L’histoire se rejoue de
bout en bout. Les pieds chatouilleurs, il pianote des orteils sous les siens.
Il rit gentiment. Il rit seul. Violette est griffée. Elle a mal et sent sa peau
à vif. Elle sent presque le sang gicler du réseau de blessures qu’il lui a
infligées avec gaieté. Elle prie le sang de plonger jusques au bas de tout son
corps et de fuir par toutes ses plaies. Mais rien ne se passe.
Il a un mouvement subi
de tendresse, encore plus fort. Intense. « Comme je t’aime si tu
savais. J’aurais voulu être autant aimé que toi. Si j’avais eu ta
chance… » Il referme ses bras sur sa poitrine nue. « Ta peau est
tellement douce. »
Frisson
aller-retour.
« Retourne-toi que
je puisse te voir ma petite chatte. Lève la tête, regarde-moi. J’aime voir tes
yeux quand on s’aime tous les deux. »
Elle se retourne. Il
lui tient la tête, les mains sous les oreilles, les doigts emmêlés à ses
cheveux. Il plonge ses grands yeux bleus en elle. Ils sont magnifiques. Elle
aimerait tant avoir les mêmes. Elle a presque l’impression qu’elle partage un
bout de ciel dans ces moments-là. Et elle aime être cette autre à qui ne manque
que des ailes. Elles germeront, pousseront. Avec le temps. Elle sent son sexe
robuste se durcir contre son ventre. Elle préfère qu’il soit robuste. Elle
s’épargne le ridicule de l’impuissant ou du menu membré. Elle se sent plus
digne. Plus respectable. Plus coriace. Il se durcit encore davantage et il lui
presse la vessie. Elle a envie de faire pipi. Elle attendra.
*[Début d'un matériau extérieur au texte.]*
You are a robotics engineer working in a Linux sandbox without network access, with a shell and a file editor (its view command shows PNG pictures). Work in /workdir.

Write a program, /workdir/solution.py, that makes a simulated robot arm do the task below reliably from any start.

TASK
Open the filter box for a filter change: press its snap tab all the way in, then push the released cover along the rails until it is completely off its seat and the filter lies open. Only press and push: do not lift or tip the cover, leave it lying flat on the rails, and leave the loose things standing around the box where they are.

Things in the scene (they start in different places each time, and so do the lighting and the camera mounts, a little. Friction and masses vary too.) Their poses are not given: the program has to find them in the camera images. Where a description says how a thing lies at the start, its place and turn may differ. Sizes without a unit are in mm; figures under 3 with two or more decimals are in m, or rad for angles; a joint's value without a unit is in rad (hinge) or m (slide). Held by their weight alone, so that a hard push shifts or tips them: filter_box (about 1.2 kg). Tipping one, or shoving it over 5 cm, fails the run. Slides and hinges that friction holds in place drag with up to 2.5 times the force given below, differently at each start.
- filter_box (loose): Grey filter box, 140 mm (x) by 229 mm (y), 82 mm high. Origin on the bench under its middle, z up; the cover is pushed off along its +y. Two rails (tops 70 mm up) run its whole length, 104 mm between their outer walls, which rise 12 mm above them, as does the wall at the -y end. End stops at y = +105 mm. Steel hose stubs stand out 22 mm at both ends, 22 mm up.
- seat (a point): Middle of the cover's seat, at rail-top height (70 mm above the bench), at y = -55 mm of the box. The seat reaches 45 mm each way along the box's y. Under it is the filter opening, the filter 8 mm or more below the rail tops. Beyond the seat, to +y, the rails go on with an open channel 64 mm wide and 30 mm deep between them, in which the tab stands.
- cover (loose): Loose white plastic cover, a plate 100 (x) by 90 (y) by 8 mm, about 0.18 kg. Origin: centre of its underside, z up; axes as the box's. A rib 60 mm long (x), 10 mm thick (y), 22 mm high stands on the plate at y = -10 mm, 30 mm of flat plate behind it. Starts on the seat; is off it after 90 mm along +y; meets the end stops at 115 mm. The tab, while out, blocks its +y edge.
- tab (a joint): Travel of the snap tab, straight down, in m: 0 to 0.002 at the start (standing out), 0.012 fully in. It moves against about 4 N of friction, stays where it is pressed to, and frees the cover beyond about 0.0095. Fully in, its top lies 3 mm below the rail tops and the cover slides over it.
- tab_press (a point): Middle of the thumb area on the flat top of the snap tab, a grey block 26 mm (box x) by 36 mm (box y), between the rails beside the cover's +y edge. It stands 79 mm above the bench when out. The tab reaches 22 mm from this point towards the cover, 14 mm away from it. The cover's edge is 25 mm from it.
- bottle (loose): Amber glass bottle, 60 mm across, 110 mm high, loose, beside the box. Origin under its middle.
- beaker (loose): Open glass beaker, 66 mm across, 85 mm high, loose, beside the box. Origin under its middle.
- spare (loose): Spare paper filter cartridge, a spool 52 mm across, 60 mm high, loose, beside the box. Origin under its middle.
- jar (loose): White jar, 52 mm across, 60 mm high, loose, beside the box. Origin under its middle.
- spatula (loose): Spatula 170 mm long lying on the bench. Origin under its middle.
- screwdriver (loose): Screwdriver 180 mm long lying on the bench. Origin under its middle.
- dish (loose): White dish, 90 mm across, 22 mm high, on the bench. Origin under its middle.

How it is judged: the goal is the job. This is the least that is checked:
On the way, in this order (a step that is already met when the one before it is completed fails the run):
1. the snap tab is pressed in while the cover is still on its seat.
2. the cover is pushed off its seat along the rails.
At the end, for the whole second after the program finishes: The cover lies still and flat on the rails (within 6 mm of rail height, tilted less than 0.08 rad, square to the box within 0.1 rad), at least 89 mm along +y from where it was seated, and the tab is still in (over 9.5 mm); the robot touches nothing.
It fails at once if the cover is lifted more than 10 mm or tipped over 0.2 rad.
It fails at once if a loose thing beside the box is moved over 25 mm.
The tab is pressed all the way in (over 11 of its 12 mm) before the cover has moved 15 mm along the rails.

Elle a peur de
s’oublier. De mouiller les draps. C’est déjà arrivé et elle s’était sentie
terriblement humiliée. Il l’avait rassurée. Il a dit que cela se produisait
parfois, qu’avec l’excitation, certaines femmes… Alors elle s’était sentie
moins bête et aussi bizarrement plus adulte. Après la honte, une sorte de
fierté d’avoir traversé cette épreuve. Pour l’instant pourtant, l’angoisse
monte : elle va tout salir. Elle a peur qu’il se mette en colère, qu’il se
moque. Même si elle se souvient de sa réaction d’il y a quelques mois. C’est
plus fort qu’elle. Il est imprévisible.
Elle se perd dans ses
yeux, tout de même. Elle espère toujours. Elle appelle.
Elle
frissonne, haut-le-cœur.
Elle a perdu le
contrôle quelques secondes. Il l’a senti. Il lui caresse le sexe. Le masse.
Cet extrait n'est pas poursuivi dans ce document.